Selon lui, l’examen devrait commencer par les conditions réelles des travailleurs.
« Les journalistes devraient enquêter sur les prix et les salaires réels payés à l’origine, car c’est là que la vérité sur l’exploitation devient impossible à cacher », a-t-il dit, exhortant les reporters à ne pas être « neutres face à l’exploitation des enfants et à l’esclavage ».
– Des prix équitables, clé de la réduction du travail des enfants
L’activiste a affirmé que des solutions durables dépendent de l’augmentation des revenus des agriculteurs et des travailleurs dans les pays à faible revenu. Pourtant, selon lui, les dirigeants des nations productrices n’ont pas suffisamment fait pression pour obtenir des changements.
« Je suis allé 15 fois à Davos depuis 2007 lors du Forum économique mondial, et jamais je n’ai vu un groupe de présidents du Sud global exiger des plus grandes entreprises ou des gouvernements du G7, de l’UE, de la Norvège ou de la Suisse qu’ils paient des prix équitables pour leurs exportations agricoles, minérales ou industrielles », a-t-il déclaré.

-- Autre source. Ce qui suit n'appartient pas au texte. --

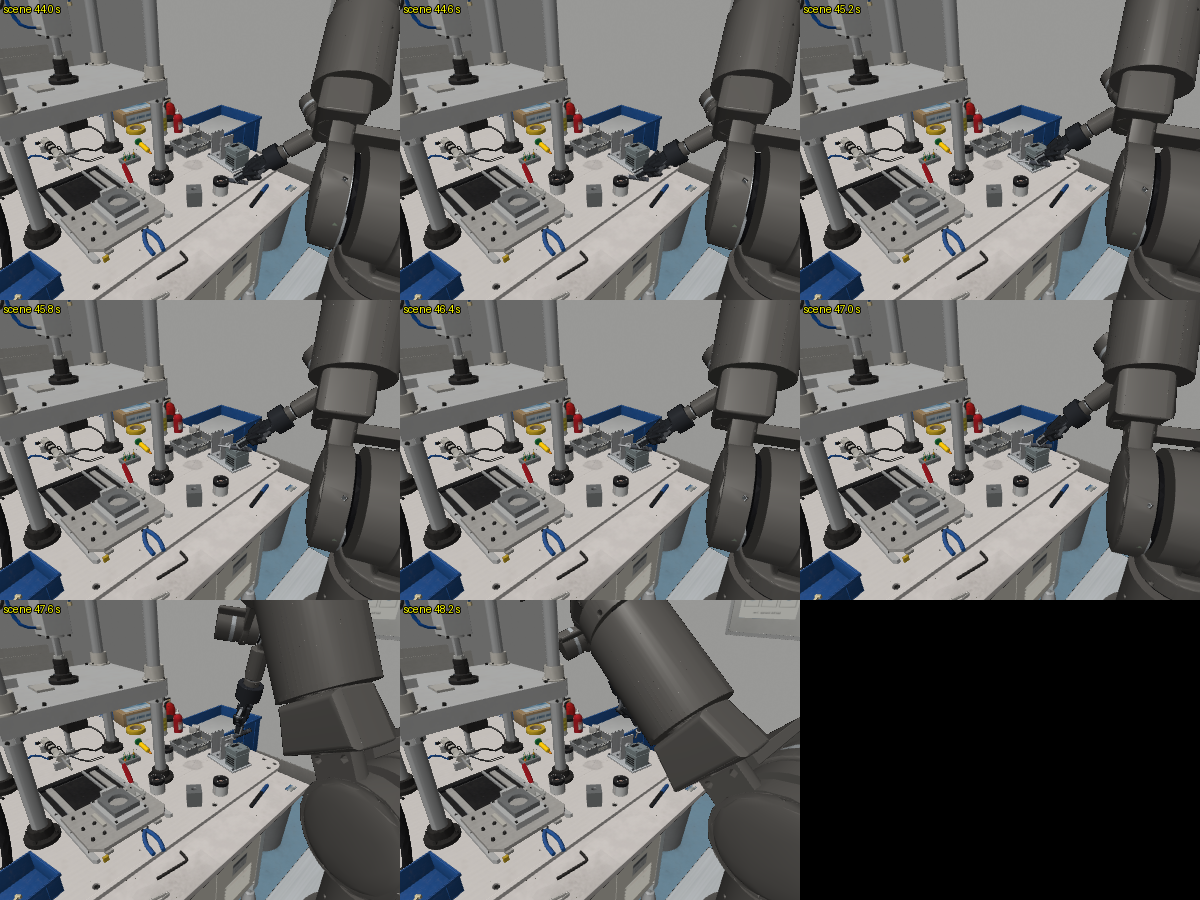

Le café, a-t-il noté, est l’un des exemples les plus frappants des inégalités dans le commerce mondial.
« L’Amérique latine produit près de 60 % du café mondial, et pourtant les présidents du Brésil, de la Colombie, du Honduras, du Costa Rica, du Guatemala, du Pérou et du Mexique ne se sont jamais unis ou n’ont jamais créé une organisation de pays producteurs de café pour dénoncer le fait que le prix actuel du café (4,06 $) est inférieur, ajusté à l’inflation, au prix du café d’il y a deux siècles », a-t-il affirmé.
Les producteurs, a-t-il ajouté, gagnent bien moins que ce dont ils ont besoin pour vivre, puisque les producteurs de café reçoivent en moyenne « moins de 2 %, et souvent seulement 1 %, du prix payé par les consommateurs des pays riches pour une tasse de café ». Ils devraient être rémunérés « au moins 0,10 $ par tasse », a-t-il insisté.
« Le prix payé aux producteurs à la ferme est inférieur de moitié à ce dont ils ont besoin pour vivre dignement », a-t-il souligné.
Le travail des enfants concerne également d’autres matières premières comme le cobalt ou l’or.
« Les modèles économiques de ces industries sont absolument cruels. Ils doivent être contraints par les gouvernements à changer », a-t-il conclu.
Selon l’Organisation internationale du travail (OIT), plus de 160 millions d’enfants dans le monde travaillent, souvent dans des conditions dangereuses, et près de la moitié dans des formes de travail forcé. Les enfants sont particulièrement vulnérables dans les chaînes d’approvisionnement agricoles et minières.